Il ne pouvait pas déléguer certaines tâches, comme celle de surveiller l’était des circuits magiques. Mais il était peut-être temps de passer un peu la main sur certaines tâches administratives, ou sur la surveillance de Luce.
Sentant l’énergie courir à nouveau dans ses muscles, il se leva lentement alors que les dernières lueurs du cercle mourraient, et entrepris de s’étirer longuement. Il jeta la canette vide dans la poubelle qui se trouvait à l’autre bout de la pièce en criant un « Dunk ! » de victoire quand elle atterri sans encombre dans la cible, et sortit son téléphone.
Un grand sourire s’étira sur ses lèvres en lisant le message de Vincent.
Elle est arrivée, on t’attend dans ton bureau.
Luce mâchouilla sa poignée de noix de cajou d’un air pensif, ses doigts tapotant le verre de son demi encore frais.
«- Bon, reprenons… Mon sang est spécial. »
Lou acquiesça, la bouche pleine de biscuits apéritifs à la cacahuète.
«- Il y a une lutte secrète entre différents clans pour la conquête du monde et la domination de la race humaine. »
Vincent hocha la tête, en pleine gorgée de sa propre bière.
« - Et deux de ses camps ont formé une alliance qui font que c’est la galère. »
« - Un peu plus que la galère quand même. »
Luce lança un regard faussement noir à Lou.
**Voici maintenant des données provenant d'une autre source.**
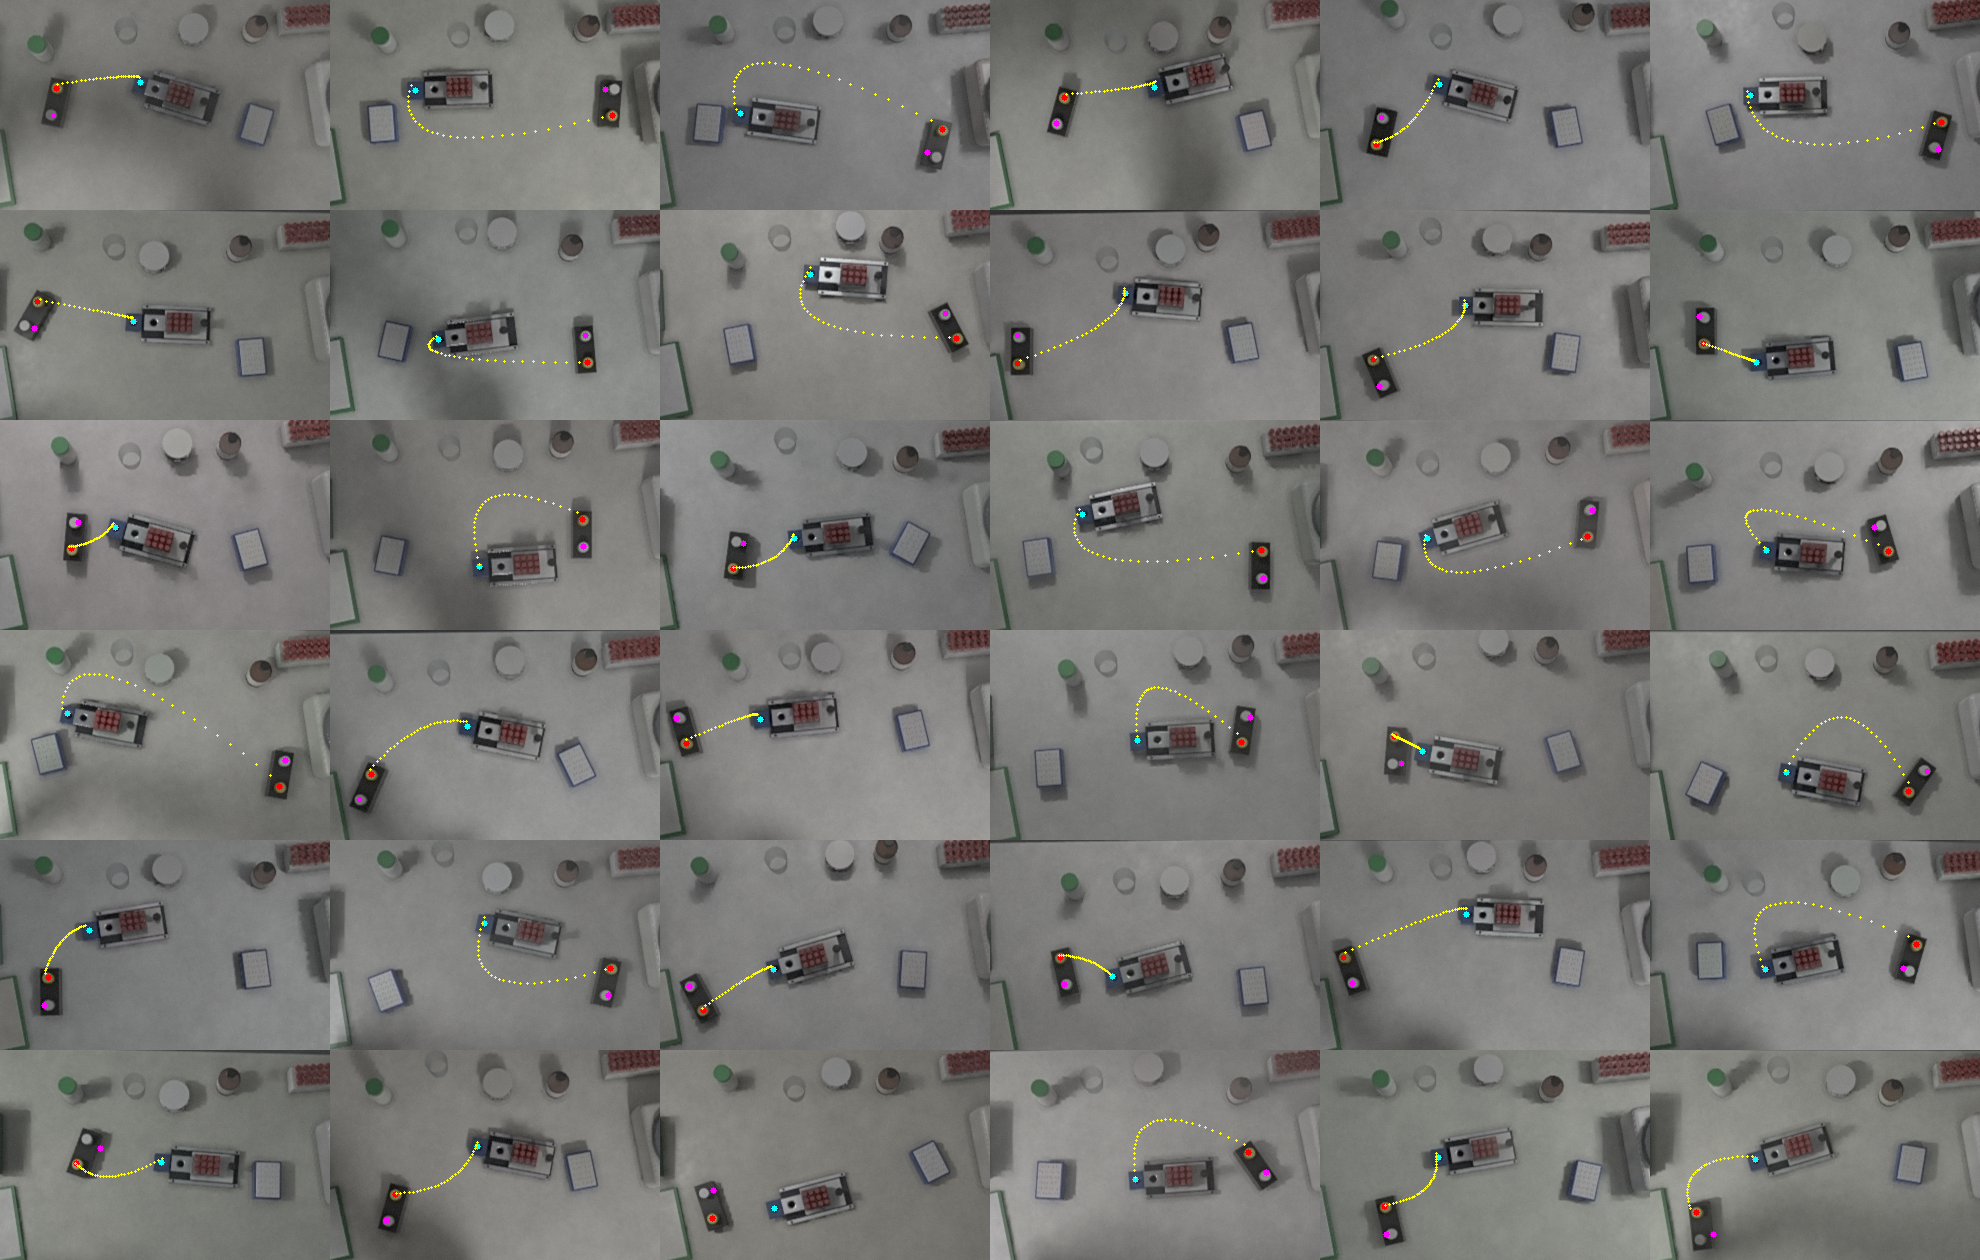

« - Je simplifie pour pas paniquer comme un poulet sans tête, jeune homme… Donc si tu veux encore que je vienne vous rendre visite, ménage-moi un peu s’il te plaît ! »
Le visage de Lou prit immédiatement un air contrit, ses yeux bleus s’arrondissant de panique et sa bouche prenant une moue qui se voulait attendrissante.
Un rire étouffé résonna à la droite de la jeune femme : Vincent reposa son verre brusquement, et se couvrit la bouche pour éviter d’inonder le bureau de Lou d’une vague de bière tiédasse.
Ce dernier se reprit rapidement avant d’ajouter, un sourire narquois aux lèvres.
« - Si on m’avait dit que je verrai un jour une telle expression sur le visage du prodige de notre génération… Luce, tu as officiellement dompté Lou !
Cette dernière haussa les sourcils d’un air pensif, ses lèvres s’étirant en un sourire malicieux, alors que Lou tapait sur la table, un air faussement offusqué sur son visage.
« - Alors, là, tu rêves mec !! Avec qui elle va discuter des trucs chelous qui risquent de lui arriver si elle vient plus ? C’est uniquement à son bien que je pense, c’est mon job en tant que chef !! Business is business !»
Ses lèvres charnues se plissèrent en une moue boudeuse cette fois-ci, alors qu’il reprenait rageusement une poignée de biscuits pour les mâcher en détournant le visage.
Une vague d’inquiétude passa sur le visage de Luce : avait-elle été trop loin ?
Il est vrai que depuis leur première rencontre, elle s’était étrangement de suite sentie à l’aise avec Lou : ils partageaient le même sens du sarcasme, et quelque chose chez lui le rendait juste simplement chaleureux.
Luce s’était rendue compte avec toute cette histoire qu’elle n’avait que très peu de personnes sur qui compter. Noyée dans son travail, dans sa routine, dans ses chaînes, elle n’avait jamais vu le temps ou l’utilité de créer des liens.
Le premier coup de semonce a eu lieu à l’hôpital, où on lui a demandé le numéro d’une personne à contacter en cas d’urgence. Son premier réflexe avait été de donner celui de ses parents, mais les deux vivaient à plus de trois heures de route… et leur relation était tellement étrange qu’elle doutait qu’ils s’inquiètent de quoique ce soit s'il lui arrivait quelque chose. Elle avait fini par donner le numéro de la collègue dont elle était la plus proche, mais l’arrière-goût amer que lui laissait cette révélation était resté.
Le fait de côtoyer des gens à la salle d’entraînement l’avait peu à peu fait disparaître, mais là-bas encore, elle avait gardé une espèce de masque et ne parlait pas de l’agression. C’était le lieu pour sortir d’elle-même et de sa condition, bien qu’elle y ait trouvé des personnes avant vu au-delà de la façade. Elle commençait juste à se faire à l’idée qu’ils soient des amis potentiels, merci les séances de psy !
Mais cela ne changeait pas le fait qu’une partie de sa vie allait rester planquée dans un coin de sa tête, tournant en rond façon hamster sans qu’elle puisse y faire quelque chose.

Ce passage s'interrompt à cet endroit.